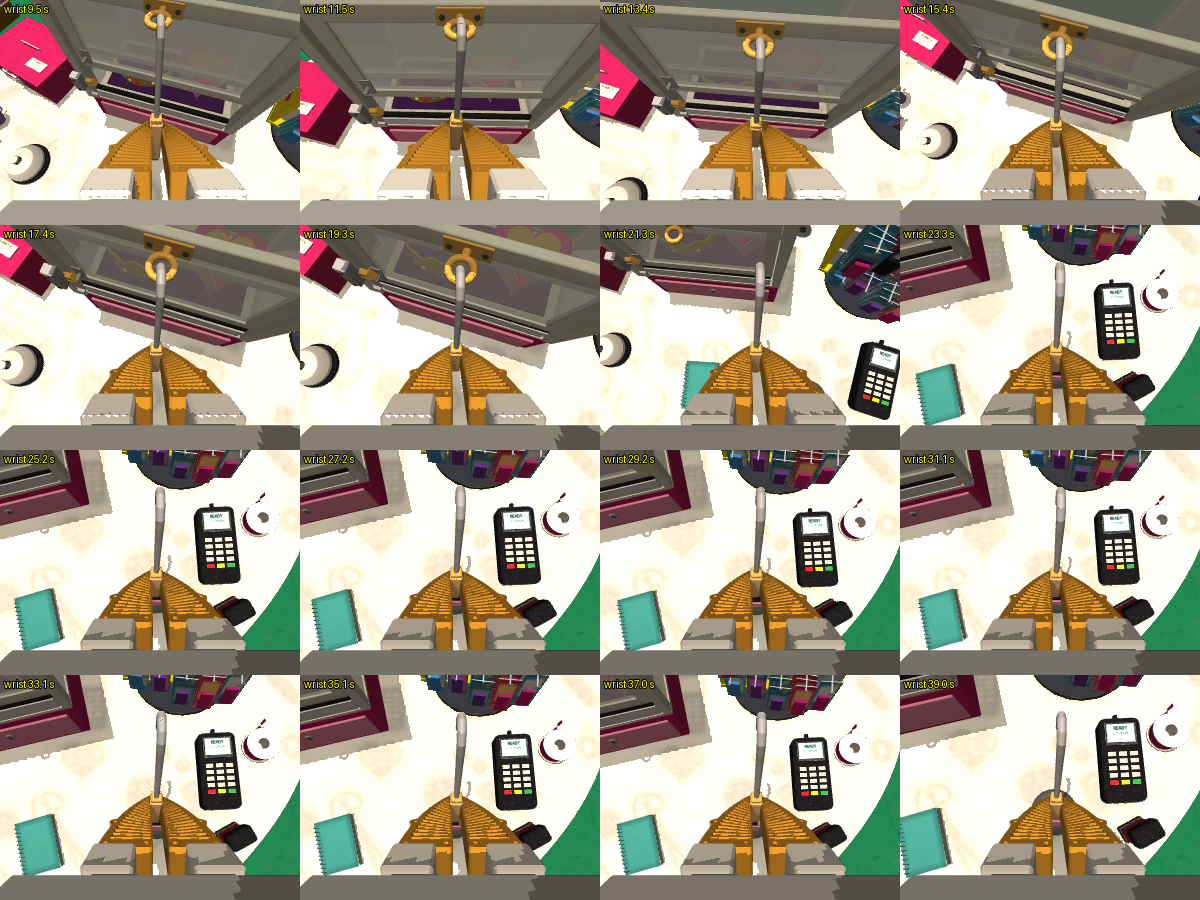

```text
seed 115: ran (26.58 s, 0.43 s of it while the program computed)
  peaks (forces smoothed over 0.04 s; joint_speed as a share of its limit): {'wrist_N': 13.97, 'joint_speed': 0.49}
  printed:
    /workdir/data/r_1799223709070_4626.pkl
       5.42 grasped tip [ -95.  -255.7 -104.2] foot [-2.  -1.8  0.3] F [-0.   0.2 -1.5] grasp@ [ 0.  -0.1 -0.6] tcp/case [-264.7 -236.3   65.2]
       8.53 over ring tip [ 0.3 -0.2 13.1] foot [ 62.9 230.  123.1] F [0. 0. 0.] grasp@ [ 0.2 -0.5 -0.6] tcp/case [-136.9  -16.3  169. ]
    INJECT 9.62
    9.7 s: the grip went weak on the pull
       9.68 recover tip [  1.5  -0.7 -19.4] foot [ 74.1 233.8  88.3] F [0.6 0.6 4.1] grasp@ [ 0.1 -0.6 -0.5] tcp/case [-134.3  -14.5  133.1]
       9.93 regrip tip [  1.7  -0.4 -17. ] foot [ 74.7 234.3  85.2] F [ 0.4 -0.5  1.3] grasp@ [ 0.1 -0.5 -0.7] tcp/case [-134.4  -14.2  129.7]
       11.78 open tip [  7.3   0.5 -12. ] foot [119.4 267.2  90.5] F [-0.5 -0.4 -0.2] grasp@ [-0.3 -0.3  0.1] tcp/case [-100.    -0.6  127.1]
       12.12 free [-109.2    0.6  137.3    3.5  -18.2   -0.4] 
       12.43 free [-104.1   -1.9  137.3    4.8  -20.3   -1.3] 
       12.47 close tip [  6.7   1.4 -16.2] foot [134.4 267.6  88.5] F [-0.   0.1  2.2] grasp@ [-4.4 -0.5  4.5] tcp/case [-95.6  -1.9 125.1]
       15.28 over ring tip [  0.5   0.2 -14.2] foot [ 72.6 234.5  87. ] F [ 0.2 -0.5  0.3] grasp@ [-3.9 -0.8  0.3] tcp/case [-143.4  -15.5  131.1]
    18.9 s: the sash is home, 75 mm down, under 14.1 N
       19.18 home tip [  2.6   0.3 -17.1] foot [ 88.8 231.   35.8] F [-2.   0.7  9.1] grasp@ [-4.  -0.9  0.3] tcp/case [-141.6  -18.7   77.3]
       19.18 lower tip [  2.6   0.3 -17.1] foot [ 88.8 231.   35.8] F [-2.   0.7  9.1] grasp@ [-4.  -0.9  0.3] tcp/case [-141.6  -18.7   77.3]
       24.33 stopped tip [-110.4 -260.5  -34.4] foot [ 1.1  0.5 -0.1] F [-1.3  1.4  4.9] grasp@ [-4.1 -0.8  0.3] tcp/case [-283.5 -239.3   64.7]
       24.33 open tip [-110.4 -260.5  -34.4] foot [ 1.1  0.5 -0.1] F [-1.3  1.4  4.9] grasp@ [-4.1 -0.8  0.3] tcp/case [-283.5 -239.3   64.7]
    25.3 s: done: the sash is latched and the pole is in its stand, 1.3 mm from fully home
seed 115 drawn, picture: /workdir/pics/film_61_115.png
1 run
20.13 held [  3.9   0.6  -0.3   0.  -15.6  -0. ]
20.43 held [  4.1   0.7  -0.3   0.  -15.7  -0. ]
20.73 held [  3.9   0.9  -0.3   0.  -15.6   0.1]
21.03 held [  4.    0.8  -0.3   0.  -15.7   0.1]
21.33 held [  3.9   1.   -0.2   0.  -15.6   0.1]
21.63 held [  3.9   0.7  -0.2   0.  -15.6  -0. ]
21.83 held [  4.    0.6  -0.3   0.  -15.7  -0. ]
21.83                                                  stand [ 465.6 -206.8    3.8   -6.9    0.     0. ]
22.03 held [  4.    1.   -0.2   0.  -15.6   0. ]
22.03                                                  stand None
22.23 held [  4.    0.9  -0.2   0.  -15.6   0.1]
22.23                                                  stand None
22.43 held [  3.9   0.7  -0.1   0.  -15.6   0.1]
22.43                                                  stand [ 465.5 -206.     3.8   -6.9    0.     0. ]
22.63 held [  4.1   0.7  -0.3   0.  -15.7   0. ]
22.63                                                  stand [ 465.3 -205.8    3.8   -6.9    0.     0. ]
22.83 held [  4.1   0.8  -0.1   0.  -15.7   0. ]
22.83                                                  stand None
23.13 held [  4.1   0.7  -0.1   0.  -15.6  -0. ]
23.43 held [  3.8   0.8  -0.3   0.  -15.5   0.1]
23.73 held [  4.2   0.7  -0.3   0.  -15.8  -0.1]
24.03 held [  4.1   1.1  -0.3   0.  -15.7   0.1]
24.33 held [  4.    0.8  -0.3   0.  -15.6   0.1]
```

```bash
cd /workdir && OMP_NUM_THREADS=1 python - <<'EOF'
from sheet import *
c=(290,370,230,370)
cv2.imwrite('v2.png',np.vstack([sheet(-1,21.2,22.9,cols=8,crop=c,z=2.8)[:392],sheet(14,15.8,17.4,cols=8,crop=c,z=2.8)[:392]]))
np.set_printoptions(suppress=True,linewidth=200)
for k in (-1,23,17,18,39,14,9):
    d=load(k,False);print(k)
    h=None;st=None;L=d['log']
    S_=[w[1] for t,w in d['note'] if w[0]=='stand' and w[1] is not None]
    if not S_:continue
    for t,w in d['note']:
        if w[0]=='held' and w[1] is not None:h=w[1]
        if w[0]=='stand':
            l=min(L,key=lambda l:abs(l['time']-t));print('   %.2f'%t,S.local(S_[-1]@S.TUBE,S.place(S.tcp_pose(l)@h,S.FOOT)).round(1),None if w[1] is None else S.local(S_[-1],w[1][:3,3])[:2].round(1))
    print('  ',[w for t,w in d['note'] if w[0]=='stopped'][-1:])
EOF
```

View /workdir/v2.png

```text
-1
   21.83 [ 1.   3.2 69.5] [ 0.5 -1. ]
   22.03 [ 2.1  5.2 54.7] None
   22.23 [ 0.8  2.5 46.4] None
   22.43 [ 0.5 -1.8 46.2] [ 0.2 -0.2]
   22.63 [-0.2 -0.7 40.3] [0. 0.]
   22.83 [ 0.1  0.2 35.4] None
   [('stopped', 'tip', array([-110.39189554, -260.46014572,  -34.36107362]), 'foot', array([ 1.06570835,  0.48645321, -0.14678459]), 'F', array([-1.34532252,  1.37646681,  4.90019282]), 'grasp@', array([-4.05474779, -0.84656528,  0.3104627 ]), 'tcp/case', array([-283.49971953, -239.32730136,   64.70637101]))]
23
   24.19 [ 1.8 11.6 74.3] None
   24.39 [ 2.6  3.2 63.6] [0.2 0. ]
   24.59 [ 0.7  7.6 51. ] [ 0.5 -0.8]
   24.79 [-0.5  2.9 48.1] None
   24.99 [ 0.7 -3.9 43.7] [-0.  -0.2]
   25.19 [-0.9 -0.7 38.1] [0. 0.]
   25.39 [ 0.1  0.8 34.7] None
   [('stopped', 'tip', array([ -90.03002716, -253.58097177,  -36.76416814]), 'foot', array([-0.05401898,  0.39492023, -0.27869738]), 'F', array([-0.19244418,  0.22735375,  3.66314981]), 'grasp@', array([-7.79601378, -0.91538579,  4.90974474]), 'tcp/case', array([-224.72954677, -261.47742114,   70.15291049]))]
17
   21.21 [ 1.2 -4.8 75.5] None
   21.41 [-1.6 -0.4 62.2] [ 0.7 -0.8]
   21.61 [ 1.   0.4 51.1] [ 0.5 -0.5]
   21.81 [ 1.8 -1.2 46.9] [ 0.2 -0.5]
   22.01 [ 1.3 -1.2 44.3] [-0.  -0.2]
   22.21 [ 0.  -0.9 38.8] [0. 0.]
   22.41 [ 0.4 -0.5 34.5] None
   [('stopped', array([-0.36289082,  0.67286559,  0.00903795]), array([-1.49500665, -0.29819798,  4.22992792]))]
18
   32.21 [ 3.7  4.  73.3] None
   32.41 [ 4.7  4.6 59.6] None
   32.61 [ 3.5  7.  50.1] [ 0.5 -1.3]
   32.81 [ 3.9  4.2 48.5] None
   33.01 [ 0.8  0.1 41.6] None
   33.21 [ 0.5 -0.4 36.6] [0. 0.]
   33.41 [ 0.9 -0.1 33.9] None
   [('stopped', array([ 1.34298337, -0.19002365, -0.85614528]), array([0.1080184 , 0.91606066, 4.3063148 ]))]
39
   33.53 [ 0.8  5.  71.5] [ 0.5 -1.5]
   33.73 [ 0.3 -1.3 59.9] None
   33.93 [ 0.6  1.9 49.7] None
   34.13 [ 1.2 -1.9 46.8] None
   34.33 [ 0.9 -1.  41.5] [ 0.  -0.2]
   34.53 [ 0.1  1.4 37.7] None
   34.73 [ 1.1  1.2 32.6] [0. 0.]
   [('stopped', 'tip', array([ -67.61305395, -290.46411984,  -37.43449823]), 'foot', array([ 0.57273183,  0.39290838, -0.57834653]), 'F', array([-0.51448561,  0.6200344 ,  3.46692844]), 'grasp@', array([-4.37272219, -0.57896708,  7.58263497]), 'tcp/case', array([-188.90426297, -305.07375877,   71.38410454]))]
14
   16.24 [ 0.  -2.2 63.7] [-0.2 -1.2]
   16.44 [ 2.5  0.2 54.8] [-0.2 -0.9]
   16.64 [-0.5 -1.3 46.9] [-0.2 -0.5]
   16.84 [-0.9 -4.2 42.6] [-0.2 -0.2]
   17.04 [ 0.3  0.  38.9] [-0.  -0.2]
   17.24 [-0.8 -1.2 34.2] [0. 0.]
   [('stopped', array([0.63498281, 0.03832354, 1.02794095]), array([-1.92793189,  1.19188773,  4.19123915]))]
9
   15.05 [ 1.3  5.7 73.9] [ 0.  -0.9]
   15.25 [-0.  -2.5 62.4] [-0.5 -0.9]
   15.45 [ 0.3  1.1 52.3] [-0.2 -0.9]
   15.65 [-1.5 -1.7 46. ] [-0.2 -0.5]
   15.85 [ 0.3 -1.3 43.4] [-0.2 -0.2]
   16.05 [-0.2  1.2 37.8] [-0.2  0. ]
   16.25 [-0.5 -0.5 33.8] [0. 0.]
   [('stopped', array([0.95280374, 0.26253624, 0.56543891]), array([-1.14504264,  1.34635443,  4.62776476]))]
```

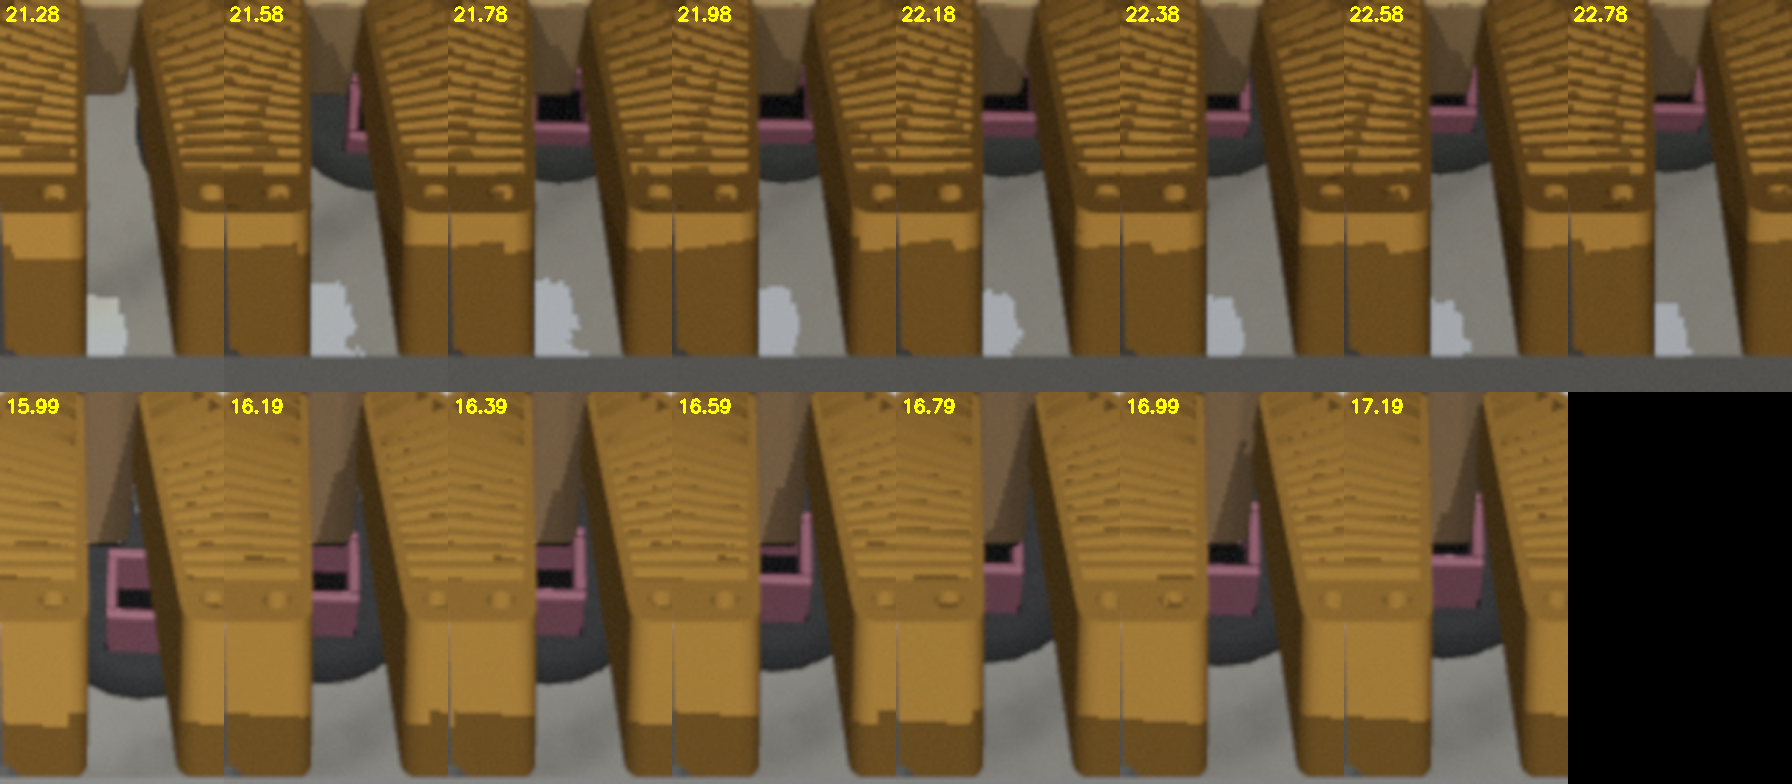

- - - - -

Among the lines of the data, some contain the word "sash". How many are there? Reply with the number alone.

2